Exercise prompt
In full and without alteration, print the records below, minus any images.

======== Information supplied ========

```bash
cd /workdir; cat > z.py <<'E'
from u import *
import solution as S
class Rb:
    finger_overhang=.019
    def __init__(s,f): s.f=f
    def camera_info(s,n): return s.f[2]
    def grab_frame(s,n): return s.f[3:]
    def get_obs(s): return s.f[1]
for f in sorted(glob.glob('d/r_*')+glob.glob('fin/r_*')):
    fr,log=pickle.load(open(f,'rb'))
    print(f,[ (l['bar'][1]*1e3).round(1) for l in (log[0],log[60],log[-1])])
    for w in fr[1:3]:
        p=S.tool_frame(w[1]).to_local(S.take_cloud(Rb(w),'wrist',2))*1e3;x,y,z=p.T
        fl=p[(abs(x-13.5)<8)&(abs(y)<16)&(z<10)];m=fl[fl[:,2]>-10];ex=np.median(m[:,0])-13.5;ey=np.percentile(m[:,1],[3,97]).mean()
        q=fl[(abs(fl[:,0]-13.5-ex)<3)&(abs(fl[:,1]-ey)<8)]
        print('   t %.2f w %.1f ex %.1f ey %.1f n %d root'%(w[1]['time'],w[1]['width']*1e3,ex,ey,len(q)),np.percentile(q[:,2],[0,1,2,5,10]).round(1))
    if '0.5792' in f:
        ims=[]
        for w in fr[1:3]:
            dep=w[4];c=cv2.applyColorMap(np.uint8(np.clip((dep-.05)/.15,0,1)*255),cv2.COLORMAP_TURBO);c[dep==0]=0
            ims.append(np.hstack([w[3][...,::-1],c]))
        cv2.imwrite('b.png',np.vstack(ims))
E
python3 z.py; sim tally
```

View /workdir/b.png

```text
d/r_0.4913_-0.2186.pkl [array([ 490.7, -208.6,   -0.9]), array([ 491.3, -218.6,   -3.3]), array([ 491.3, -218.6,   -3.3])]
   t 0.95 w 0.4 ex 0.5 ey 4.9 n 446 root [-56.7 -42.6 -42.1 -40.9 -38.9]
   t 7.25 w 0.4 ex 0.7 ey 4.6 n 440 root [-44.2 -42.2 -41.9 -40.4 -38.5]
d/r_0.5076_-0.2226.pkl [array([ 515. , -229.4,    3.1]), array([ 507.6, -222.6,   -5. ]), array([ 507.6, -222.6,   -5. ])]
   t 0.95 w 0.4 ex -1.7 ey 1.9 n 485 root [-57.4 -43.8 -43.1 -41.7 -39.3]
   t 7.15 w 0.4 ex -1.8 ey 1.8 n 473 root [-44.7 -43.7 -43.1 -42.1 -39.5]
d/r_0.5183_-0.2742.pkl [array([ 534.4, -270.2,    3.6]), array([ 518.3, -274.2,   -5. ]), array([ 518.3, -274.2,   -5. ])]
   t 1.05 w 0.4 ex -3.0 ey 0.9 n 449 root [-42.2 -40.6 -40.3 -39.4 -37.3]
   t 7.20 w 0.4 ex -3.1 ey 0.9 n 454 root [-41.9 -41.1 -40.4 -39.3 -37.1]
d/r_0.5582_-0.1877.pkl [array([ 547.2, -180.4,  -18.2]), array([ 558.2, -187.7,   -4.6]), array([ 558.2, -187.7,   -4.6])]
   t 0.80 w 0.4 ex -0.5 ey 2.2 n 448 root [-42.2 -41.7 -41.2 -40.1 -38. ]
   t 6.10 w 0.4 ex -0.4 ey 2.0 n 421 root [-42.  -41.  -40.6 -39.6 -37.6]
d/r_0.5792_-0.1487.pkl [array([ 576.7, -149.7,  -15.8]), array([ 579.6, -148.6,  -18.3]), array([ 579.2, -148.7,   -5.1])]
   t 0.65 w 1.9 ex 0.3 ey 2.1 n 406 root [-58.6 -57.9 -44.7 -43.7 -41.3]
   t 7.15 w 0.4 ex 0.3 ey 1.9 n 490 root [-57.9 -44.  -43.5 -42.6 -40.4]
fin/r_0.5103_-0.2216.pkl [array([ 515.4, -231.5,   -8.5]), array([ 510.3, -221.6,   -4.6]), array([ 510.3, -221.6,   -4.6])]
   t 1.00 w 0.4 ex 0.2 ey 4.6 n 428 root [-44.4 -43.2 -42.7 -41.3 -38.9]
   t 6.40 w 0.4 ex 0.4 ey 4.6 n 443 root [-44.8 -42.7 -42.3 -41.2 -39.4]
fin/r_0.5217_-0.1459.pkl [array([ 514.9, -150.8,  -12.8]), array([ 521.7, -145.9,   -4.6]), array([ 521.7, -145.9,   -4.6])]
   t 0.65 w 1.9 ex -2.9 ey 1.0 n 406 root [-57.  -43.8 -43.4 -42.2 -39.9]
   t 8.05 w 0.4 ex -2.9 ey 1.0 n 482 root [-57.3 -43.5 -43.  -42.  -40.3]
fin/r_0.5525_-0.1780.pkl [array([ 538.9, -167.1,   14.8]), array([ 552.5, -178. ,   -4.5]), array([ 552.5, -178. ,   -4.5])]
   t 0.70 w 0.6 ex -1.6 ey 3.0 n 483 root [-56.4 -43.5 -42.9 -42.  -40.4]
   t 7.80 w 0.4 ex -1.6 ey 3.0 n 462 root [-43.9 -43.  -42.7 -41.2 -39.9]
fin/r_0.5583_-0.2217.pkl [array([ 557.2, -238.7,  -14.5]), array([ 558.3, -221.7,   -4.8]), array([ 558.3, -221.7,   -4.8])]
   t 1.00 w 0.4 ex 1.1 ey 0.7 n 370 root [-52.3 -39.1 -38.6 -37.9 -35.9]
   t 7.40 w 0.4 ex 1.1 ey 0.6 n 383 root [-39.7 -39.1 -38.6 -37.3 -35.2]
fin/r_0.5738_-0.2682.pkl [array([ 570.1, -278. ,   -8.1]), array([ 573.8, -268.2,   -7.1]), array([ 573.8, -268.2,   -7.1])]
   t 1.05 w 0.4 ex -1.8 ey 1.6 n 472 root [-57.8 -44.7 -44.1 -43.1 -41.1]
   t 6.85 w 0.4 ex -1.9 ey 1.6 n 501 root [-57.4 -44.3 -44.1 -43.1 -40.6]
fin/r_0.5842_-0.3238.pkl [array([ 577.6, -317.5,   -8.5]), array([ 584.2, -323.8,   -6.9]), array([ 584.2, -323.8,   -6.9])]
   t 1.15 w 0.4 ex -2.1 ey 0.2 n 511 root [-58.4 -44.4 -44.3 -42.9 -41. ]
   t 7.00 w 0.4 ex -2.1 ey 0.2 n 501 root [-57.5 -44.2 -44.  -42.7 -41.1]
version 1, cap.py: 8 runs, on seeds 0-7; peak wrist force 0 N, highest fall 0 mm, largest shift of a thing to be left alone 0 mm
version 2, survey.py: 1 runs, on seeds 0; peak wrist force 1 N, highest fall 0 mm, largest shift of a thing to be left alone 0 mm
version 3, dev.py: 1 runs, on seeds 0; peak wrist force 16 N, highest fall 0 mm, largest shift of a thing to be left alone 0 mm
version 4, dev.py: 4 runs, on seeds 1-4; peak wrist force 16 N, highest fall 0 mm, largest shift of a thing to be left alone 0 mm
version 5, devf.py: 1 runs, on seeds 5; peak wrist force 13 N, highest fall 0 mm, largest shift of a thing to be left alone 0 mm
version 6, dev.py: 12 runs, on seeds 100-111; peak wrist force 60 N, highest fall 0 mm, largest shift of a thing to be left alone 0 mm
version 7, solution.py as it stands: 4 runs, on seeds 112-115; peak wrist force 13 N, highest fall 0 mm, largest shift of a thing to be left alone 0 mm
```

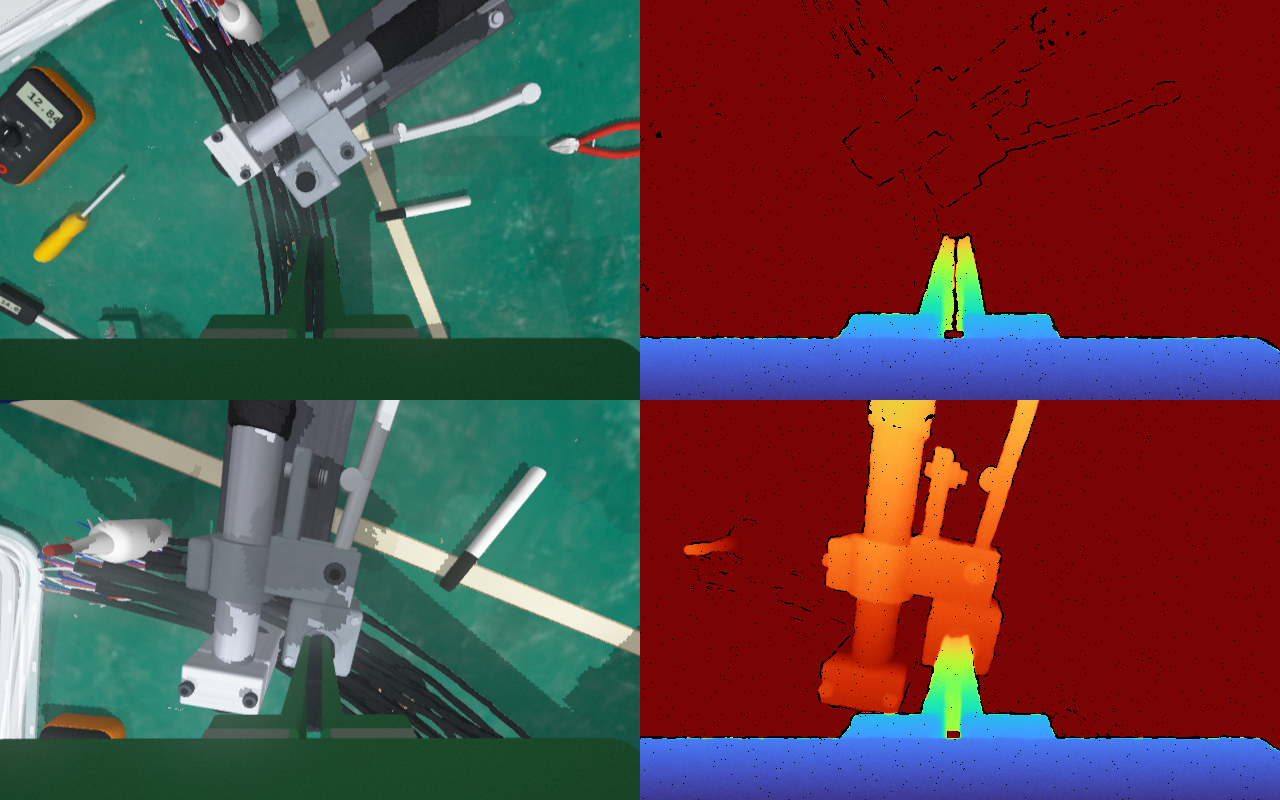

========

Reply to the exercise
```bash
cd /workdir; cat > z.py <<'E'
from u import *
import solution as S
class Rb:
    finger_overhang=.019
    def __init__(s,f): s.f=f
    def camera_info(s,n): return s.f[2]
    def grab_frame(s,n): return s.f[3:]
    def get_obs(s): return s.f[1]
for f in sorted(glob.glob('d/r_*')+glob.glob('fin/r_*')):
    fr,log=pickle.load(open(f,'rb'))
    print(f,[ (l['bar'][1]*1e3).round(1) for l in (log[0],log[60],log[-1])])
    for w in fr[1:3]:
        p=S.tool_frame(w[1]).to_local(S.take_cloud(Rb(w),'wrist',2))*1e3;x,y,z=p.T
        fl=p[(abs(x-13.5)<8)&(abs(y)<16)&(z<10)];m=fl[fl[:,2]>-10];ex=np.median(m[:,0])-13.5;ey=np.percentile(m[:,1],[3,97]).mean()
        q=fl[(abs(fl[:,0]-13.5-ex)<3)&(abs(fl[:,1]-ey)<8)]
        print('   t %.2f w %.1f ex %.1f ey %.1f n %d root'%(w[1]['time'],w[1]['width']*1e3,ex,ey,len(q)),np.percentile(q[:,2],[0,1,2,5,10]).round(1))
    if '0.5792' in f:
        ims=[]
        for w in fr[1:3]:
            dep=w[4];c=cv2.applyColorMap(np.uint8(np.clip((dep-.05)/.15,0,1)*255),cv2.COLORMAP_TURBO);c[dep==0]=0
            ims.append(np.hstack([w[3][...,::-1],c]))
        cv2.imwrite('b.png',np.vstack(ims))
E
python3 z.py; sim tally
```

View /workdir/b.png

```text
d/r_0.4913_-0.2186.pkl [array([ 490.7, -208.6,   -0.9]), array([ 491.3, -218.6,   -3.3]), array([ 491.3, -218.6,   -3.3])]
   t 0.95 w 0.4 ex 0.5 ey 4.9 n 446 root [-56.7 -42.6 -42.1 -40.9 -38.9]
   t 7.25 w 0.4 ex 0.7 ey 4.6 n 440 root [-44.2 -42.2 -41.9 -40.4 -38.5]
d/r_0.5076_-0.2226.pkl [array([ 515. , -229.4,    3.1]), array([ 507.6, -222.6,   -5. ]), array([ 507.6, -222.6,   -5. ])]
   t 0.95 w 0.4 ex -1.7 ey 1.9 n 485 root [-57.4 -43.8 -43.1 -41.7 -39.3]
   t 7.15 w 0.4 ex -1.8 ey 1.8 n 473 root [-44.7 -43.7 -43.1 -42.1 -39.5]
d/r_0.5183_-0.2742.pkl [array([ 534.4, -270.2,    3.6]), array([ 518.3, -274.2,   -5. ]), array([ 518.3, -274.2,   -5. ])]
   t 1.05 w 0.4 ex -3.0 ey 0.9 n 449 root [-42.2 -40.6 -40.3 -39.4 -37.3]
   t 7.20 w 0.4 ex -3.1 ey 0.9 n 454 root [-41.9 -41.1 -40.4 -39.3 -37.1]
d/r_0.5582_-0.1877.pkl [array([ 547.2, -180.4,  -18.2]), array([ 558.2, -187.7,   -4.6]), array([ 558.2, -187.7,   -4.6])]
   t 0.80 w 0.4 ex -0.5 ey 2.2 n 448 root [-42.2 -41.7 -41.2 -40.1 -38. ]
   t 6.10 w 0.4 ex -0.4 ey 2.0 n 421 root [-42.  -41.  -40.6 -39.6 -37.6]
d/r_0.5792_-0.1487.pkl [array([ 576.7, -149.7,  -15.8]), array([ 579.6, -148.6,  -18.3]), array([ 579.2, -148.7,   -5.1])]
   t 0.65 w 1.9 ex 0.3 ey 2.1 n 406 root [-58.6 -57.9 -44.7 -43.7 -41.3]
   t 7.15 w 0.4 ex 0.3 ey 1.9 n 490 root [-57.9 -44.  -43.5 -42.6 -40.4]
fin/r_0.5103_-0.2216.pkl [array([ 515.4, -231.5,   -8.5]), array([ 510.3, -221.6,   -4.6]), array([ 510.3, -221.6,   -4.6])]
   t 1.00 w 0.4 ex 0.2 ey 4.6 n 428 root [-44.4 -43.2 -42.7 -41.3 -38.9]
   t 6.40 w 0.4 ex 0.4 ey 4.6 n 443 root [-44.8 -42.7 -42.3 -41.2 -39.4]
fin/r_0.5217_-0.1459.pkl [array([ 514.9, -150.8,  -12.8]), array([ 521.7, -145.9,   -4.6]), array([ 521.7, -145.9,   -4.6])]
   t 0.65 w 1.9 ex -2.9 ey 1.0 n 406 root [-57.  -43.8 -43.4 -42.2 -39.9]
   t 8.05 w 0.4 ex -2.9 ey 1.0 n 482 root [-57.3 -43.5 -43.  -42.  -40.3]
fin/r_0.5525_-0.1780.pkl [array([ 538.9, -167.1,   14.8]), array([ 552.5, -178. ,   -4.5]), array([ 552.5, -178. ,   -4.5])]
   t 0.70 w 0.6 ex -1.6 ey 3.0 n 483 root [-56.4 -43.5 -42.9 -42.  -40.4]
   t 7.80 w 0.4 ex -1.6 ey 3.0 n 462 root [-43.9 -43.  -42.7 -41.2 -39.9]
fin/r_0.5583_-0.2217.pkl [array([ 557.2, -238.7,  -14.5]), array([ 558.3, -221.7,   -4.8]), array([ 558.3, -221.7,   -4.8])]
   t 1.00 w 0.4 ex 1.1 ey 0.7 n 370 root [-52.3 -39.1 -38.6 -37.9 -35.9]
   t 7.40 w 0.4 ex 1.1 ey 0.6 n 383 root [-39.7 -39.1 -38.6 -37.3 -35.2]
fin/r_0.5738_-0.2682.pkl [array([ 570.1, -278. ,   -8.1]), array([ 573.8, -268.2,   -7.1]), array([ 573.8, -268.2,   -7.1])]
   t 1.05 w 0.4 ex -1.8 ey 1.6 n 472 root [-57.8 -44.7 -44.1 -43.1 -41.1]
   t 6.85 w 0.4 ex -1.9 ey 1.6 n 501 root [-57.4 -44.3 -44.1 -43.1 -40.6]
fin/r_0.5842_-0.3238.pkl [array([ 577.6, -317.5,   -8.5]), array([ 584.2, -323.8,   -6.9]), array([ 584.2, -323.8,   -6.9])]
   t 1.15 w 0.4 ex -2.1 ey 0.2 n 511 root [-58.4 -44.4 -44.3 -42.9 -41. ]
   t 7.00 w 0.4 ex -2.1 ey 0.2 n 501 root [-57.5 -44.2 -44.  -42.7 -41.1]
version 1, cap.py: 8 runs, on seeds 0-7; peak wrist force 0 N, highest fall 0 mm, largest shift of a thing to be left alone 0 mm
version 2, survey.py: 1 runs, on seeds 0; peak wrist force 1 N, highest fall 0 mm, largest shift of a thing to be left alone 0 mm
version 3, dev.py: 1 runs, on seeds 0; peak wrist force 16 N, highest fall 0 mm, largest shift of a thing to be left alone 0 mm
version 4, dev.py: 4 runs, on seeds 1-4; peak wrist force 16 N, highest fall 0 mm, largest shift of a thing to be left alone 0 mm
version 5, devf.py: 1 runs, on seeds 5; peak wrist force 13 N, highest fall 0 mm, largest shift of a thing to be left alone 0 mm
version 6, dev.py: 12 runs, on seeds 100-111; peak wrist force 60 N, highest fall 0 mm, largest shift of a thing to be left alone 0 mm
version 7, solution.py as it stands: 4 runs, on seeds 112-115; peak wrist force 13 N, highest fall 0 mm, largest shift of a thing to be left alone 0 mm
```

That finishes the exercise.